Bowel cancer, also known as colorectal cancer, begins at the end of the digestive tract, in the colon, and usually starts with small polyps that when benign cause no symptoms but gradually become cancerous. Colorectal cancer screening is aimed at detecting and removing polyps before they turn into cancer. There are different kinds of polyps, and until the relatively recent past, physicians were unconcerned about serrated polyps.

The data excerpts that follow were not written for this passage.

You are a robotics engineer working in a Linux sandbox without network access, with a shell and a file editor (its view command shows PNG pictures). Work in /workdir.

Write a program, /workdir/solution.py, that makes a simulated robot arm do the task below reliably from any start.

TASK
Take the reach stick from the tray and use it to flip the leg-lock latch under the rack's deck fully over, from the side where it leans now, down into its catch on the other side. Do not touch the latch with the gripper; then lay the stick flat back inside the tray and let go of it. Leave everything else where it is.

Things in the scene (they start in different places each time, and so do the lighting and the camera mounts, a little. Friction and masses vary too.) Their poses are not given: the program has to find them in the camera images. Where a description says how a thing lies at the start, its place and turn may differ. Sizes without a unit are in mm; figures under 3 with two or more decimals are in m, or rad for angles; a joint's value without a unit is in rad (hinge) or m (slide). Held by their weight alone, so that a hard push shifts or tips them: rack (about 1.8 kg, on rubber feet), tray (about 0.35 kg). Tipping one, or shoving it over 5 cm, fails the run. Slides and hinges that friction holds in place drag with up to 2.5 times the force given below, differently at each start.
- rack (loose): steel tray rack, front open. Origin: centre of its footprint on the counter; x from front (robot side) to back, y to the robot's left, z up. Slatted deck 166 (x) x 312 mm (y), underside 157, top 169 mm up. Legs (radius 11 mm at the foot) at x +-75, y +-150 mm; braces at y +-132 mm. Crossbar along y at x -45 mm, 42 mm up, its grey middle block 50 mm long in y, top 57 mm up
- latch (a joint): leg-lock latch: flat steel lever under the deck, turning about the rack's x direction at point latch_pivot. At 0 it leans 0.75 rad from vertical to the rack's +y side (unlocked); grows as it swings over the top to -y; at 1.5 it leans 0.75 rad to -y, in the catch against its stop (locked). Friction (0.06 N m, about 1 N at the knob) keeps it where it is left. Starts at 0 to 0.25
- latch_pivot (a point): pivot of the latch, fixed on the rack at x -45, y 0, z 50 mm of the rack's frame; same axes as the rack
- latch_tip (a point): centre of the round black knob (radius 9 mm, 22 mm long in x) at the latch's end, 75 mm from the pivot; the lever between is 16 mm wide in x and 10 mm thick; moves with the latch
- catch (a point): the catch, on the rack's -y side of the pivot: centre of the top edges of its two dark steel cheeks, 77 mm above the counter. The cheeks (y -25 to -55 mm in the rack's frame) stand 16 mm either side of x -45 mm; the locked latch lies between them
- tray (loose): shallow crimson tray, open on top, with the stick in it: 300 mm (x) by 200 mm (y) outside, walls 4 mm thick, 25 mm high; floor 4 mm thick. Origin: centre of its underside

“Our view of serrated polyps has come a long way in the last two decades, moving from seeing them as benign lesions that do not develop into cancer, to recognising them as lesions that may account for up to one third of all colorectal cancers,” James East, M.D., a gastroenterologist at Mayo Clinic Healthcare in London, notes in the commentary.
Data to indicate whether people with serrated polyps need closer watching for colorectal cancer have been lacking, but a large new study by Dan Li, M.D., and colleagues at Kaiser Permanente published in Gut now suggests that people with serrated polyps alone or with another type of polyp called adenomas may need more frequent colonoscopies, Dr. East says.
Adenomas have long been viewed as precursors to cancer; the Kaiser Permanente study shows that serrated polyps increase cancer risk by about the same amount as adenomas, and that the presence of both types of polyps raises risk still further, Dr. East notes.
More research is needed to refine the estimation of cancer risk in people with serrated polyps alone or with adenomas and determine the best approach to screening for each patient, Dr. East says.
One possibility would be moving away from measuring risk according to the type of polyp and instead focus on such markers as the number of polyps in combination with other bowel cancer risk factors such as obesity, a high-fat diet, smoking, heavy alcohol use or inflammatory intestinal diseases such as Crohn’s disease and ulcerative colitis, he adds.